Immunolabeling of Tissue Sections for pSTAT3 and β-actin

To image the extent of pSTAT3 protein expression in treated and untreated tumors, immunolabeling was performed on paraffin-embedded sections (7 μm). immunolabeling was performed by following standard protocol supplied by core facility IGB, UIUC. Sections were further incubated with primary antibody for >12 h at RT in dark. It was further incubated for 2 h at RT in dark with secondary antibody of β-actin (FITC conjugated) and phosphoSTAT3 (Cy3 conjugated) with dilution of 1:200 each in 1x FX medium. Tumor sections only incubated with primary anti-body were considered as negative controls.

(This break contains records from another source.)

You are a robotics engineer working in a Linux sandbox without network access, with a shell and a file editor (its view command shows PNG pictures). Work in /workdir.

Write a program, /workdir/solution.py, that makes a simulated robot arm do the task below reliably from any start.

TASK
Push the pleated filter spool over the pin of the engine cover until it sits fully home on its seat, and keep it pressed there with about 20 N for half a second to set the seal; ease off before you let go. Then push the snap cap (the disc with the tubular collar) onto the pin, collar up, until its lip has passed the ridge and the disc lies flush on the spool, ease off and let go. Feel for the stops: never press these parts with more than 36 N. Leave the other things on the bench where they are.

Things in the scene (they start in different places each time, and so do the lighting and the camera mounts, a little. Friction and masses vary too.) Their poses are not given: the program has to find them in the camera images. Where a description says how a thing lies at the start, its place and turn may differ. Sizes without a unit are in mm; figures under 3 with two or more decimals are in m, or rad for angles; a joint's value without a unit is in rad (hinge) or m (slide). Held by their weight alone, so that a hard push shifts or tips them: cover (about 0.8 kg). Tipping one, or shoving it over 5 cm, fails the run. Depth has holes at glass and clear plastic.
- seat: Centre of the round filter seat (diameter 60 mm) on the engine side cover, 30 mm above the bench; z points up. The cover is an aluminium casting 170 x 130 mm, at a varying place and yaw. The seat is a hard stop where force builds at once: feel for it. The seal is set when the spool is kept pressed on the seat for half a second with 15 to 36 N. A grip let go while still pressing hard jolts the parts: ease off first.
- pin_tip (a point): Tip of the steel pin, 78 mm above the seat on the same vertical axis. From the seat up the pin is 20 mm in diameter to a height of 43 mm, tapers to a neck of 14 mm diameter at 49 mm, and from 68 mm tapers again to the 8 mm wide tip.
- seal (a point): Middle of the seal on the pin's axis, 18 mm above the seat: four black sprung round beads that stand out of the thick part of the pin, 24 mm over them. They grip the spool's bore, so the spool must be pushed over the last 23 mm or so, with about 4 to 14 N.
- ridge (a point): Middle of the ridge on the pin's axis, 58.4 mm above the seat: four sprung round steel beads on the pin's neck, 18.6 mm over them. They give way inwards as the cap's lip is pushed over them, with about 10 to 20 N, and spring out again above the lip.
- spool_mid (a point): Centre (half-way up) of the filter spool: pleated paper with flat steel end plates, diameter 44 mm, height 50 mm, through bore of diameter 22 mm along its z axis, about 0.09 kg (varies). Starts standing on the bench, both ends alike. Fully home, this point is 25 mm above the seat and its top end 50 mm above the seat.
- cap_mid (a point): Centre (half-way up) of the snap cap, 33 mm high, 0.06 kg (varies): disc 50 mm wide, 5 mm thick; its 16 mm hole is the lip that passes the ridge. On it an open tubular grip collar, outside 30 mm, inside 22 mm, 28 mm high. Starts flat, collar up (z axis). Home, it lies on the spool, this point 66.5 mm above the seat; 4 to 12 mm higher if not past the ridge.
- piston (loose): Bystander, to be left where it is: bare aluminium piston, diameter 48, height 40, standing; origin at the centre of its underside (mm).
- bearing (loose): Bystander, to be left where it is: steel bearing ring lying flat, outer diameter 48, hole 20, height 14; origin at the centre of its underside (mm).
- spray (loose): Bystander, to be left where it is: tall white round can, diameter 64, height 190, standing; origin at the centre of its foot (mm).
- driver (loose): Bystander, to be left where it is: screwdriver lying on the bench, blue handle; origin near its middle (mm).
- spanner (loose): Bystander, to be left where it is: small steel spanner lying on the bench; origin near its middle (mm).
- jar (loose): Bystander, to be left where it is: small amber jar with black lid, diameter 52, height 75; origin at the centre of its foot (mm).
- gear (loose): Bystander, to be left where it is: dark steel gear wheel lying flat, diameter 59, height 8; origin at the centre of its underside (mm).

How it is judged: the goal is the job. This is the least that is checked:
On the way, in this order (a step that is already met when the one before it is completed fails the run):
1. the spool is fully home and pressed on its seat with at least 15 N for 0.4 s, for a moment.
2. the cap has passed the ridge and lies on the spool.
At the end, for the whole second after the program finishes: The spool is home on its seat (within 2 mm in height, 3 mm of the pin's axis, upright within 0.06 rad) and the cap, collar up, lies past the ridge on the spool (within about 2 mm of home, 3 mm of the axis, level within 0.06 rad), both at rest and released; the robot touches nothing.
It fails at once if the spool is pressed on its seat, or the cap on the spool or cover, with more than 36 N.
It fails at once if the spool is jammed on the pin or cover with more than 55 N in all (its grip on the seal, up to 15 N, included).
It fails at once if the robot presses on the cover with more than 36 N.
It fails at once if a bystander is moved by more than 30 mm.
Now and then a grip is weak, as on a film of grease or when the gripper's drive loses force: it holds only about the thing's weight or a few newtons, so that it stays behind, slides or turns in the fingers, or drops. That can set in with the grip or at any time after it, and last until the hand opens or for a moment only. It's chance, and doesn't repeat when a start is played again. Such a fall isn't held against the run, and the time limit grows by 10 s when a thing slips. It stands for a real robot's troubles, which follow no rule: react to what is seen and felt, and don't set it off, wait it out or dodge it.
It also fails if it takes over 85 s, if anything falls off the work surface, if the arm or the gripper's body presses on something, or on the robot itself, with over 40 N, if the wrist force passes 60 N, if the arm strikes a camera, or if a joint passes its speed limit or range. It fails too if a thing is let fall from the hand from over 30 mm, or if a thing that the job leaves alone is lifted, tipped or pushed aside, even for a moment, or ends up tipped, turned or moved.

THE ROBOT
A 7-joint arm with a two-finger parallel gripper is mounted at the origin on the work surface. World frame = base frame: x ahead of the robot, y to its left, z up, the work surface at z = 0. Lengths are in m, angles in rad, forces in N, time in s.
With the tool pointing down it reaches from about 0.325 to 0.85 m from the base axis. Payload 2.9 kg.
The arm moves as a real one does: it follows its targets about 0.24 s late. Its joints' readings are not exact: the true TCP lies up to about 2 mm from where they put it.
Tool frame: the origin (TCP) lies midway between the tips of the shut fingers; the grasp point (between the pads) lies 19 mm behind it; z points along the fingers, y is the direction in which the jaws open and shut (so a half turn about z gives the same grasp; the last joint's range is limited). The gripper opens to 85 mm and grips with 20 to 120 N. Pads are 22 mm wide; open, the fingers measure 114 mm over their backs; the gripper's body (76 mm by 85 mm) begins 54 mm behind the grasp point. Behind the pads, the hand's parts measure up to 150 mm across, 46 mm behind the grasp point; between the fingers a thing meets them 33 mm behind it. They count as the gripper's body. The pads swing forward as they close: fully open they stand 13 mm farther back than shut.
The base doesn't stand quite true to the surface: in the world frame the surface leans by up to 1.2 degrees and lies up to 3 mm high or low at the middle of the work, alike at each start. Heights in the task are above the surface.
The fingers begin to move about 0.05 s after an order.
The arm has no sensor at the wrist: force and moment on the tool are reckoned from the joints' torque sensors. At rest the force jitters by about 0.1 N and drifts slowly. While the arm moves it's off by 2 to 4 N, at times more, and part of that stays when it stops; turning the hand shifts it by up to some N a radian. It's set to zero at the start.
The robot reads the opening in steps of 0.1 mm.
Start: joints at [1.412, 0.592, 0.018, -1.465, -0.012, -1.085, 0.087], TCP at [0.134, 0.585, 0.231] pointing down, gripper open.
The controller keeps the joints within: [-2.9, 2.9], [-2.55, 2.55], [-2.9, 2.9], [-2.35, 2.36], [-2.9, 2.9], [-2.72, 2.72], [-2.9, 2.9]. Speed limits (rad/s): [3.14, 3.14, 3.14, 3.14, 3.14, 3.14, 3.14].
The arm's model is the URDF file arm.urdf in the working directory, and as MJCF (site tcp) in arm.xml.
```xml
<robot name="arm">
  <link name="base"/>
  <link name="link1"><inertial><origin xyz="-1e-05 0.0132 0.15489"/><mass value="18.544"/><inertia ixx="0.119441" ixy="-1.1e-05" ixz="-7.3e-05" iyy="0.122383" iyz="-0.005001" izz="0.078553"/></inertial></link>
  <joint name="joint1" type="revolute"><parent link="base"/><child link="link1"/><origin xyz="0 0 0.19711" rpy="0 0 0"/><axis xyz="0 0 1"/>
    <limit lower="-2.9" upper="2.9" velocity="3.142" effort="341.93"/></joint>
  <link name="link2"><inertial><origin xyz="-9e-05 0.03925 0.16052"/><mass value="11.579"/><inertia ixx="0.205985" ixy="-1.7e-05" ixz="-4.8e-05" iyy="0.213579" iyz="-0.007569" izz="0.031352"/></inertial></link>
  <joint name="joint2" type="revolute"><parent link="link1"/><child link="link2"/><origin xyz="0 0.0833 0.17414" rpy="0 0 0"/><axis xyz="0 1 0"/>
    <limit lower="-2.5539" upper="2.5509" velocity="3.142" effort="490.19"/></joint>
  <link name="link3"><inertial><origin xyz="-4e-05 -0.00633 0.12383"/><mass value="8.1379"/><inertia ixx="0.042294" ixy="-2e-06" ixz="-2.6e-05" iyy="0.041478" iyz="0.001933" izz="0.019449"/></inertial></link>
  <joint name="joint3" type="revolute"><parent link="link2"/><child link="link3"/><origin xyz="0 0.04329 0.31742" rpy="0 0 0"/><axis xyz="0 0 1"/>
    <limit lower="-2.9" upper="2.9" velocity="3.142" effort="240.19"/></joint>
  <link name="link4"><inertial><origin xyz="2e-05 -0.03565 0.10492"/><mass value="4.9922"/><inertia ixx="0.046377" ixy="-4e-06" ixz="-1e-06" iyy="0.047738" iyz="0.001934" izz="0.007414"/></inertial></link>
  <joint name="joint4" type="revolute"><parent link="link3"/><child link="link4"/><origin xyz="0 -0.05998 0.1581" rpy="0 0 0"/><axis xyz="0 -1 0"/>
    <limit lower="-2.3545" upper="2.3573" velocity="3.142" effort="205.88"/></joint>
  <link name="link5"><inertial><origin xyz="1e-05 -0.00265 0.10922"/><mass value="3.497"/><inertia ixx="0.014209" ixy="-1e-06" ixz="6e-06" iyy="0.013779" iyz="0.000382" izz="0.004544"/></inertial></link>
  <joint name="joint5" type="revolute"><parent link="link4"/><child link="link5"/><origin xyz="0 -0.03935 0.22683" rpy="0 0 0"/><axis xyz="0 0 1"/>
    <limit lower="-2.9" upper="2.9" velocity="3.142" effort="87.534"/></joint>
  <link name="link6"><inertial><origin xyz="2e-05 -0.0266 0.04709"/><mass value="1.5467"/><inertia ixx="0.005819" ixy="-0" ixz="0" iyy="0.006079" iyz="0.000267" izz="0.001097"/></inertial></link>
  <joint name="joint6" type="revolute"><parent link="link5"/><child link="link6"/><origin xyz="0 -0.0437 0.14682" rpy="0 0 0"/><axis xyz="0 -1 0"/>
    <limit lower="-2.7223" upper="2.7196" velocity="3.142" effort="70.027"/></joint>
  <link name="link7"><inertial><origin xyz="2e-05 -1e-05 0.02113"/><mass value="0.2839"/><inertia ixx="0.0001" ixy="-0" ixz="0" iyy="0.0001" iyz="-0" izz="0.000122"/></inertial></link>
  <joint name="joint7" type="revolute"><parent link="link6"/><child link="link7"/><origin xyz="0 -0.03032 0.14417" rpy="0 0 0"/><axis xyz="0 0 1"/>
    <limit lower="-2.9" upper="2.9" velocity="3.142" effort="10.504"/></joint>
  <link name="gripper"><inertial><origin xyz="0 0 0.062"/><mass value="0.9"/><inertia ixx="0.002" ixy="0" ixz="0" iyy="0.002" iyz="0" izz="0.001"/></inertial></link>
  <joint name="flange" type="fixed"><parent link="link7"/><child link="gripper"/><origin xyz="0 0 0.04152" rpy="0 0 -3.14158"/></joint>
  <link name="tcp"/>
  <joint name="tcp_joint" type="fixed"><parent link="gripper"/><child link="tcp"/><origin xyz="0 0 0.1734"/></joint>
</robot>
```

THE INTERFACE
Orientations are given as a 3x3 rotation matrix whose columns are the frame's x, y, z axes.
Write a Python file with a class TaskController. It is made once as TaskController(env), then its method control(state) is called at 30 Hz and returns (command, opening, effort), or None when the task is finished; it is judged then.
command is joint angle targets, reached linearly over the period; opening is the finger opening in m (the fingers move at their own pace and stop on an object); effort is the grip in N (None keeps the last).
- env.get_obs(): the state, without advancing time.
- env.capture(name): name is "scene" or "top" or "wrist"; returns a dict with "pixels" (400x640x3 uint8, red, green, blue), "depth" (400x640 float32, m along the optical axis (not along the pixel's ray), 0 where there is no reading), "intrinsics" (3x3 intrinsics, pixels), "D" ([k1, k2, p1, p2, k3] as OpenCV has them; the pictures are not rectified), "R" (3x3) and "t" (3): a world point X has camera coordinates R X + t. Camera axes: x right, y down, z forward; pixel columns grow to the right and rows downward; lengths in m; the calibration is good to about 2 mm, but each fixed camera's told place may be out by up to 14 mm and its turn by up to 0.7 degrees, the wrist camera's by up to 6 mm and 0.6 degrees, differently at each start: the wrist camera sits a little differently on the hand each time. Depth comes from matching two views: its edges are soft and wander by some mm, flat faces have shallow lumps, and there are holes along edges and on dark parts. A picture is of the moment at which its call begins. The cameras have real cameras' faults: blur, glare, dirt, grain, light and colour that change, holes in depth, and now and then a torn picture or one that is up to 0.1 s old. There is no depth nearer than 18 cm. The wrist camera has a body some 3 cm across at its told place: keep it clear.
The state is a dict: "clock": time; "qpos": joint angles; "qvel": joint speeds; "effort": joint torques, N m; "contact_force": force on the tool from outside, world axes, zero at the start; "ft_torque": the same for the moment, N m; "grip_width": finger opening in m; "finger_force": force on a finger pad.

At the end of incubations, sections were washed with 1x PBS (three times) before mounting them under coverslips using mounting medium containing DAPI. Samples were bound with nail polish before performing confocal microscopy.

Enzymatic degradation of CB6 CNP Nic

Five suspensions of CB6 CNP Nic (carbon content: 10 mg mL⁻¹) were prepared in Dulbecco’s phosphate buffered solution and 200 × 10⁻⁶ M of hydrogen peroxide. Subsequently, 100 μg of human myeloperoxidase (hMPO) enzyme (activity > 50 units mg⁻¹ protein) was added to four of the five samples and statically incubated at 37 °C in the dark. Hydrogen peroxide was replenished every 5 h to sustain the activity of enzyme. To quench the enzyme activity, samples were transferred to 4 °C after 6, 12, 24, and 168 h. The collected samples were drop cast on glass slides for Raman analysis (120 to 2700 nm at 2% laser power for 20 s). All Raman measurements were taken on Nanophoton RAMAN 11 laser Raman microscope (Osaka, Japan) with a 532 nm wavelength laser for 20 s at 2% laser power using a 20x objective. For each spectrum a grating (600 l mm⁻¹) scan was taken over the range 120–2700 cm⁻¹. An average of 20 spectra were recorded and averaged for each measurement sample.

Statistical Analysis

The results were expressed as mean ± standard deviation and the data were analyzed using Graph pad prism 6.0 software. The p-value < 0.05 (95% confidence interval) was considered to be significantly different.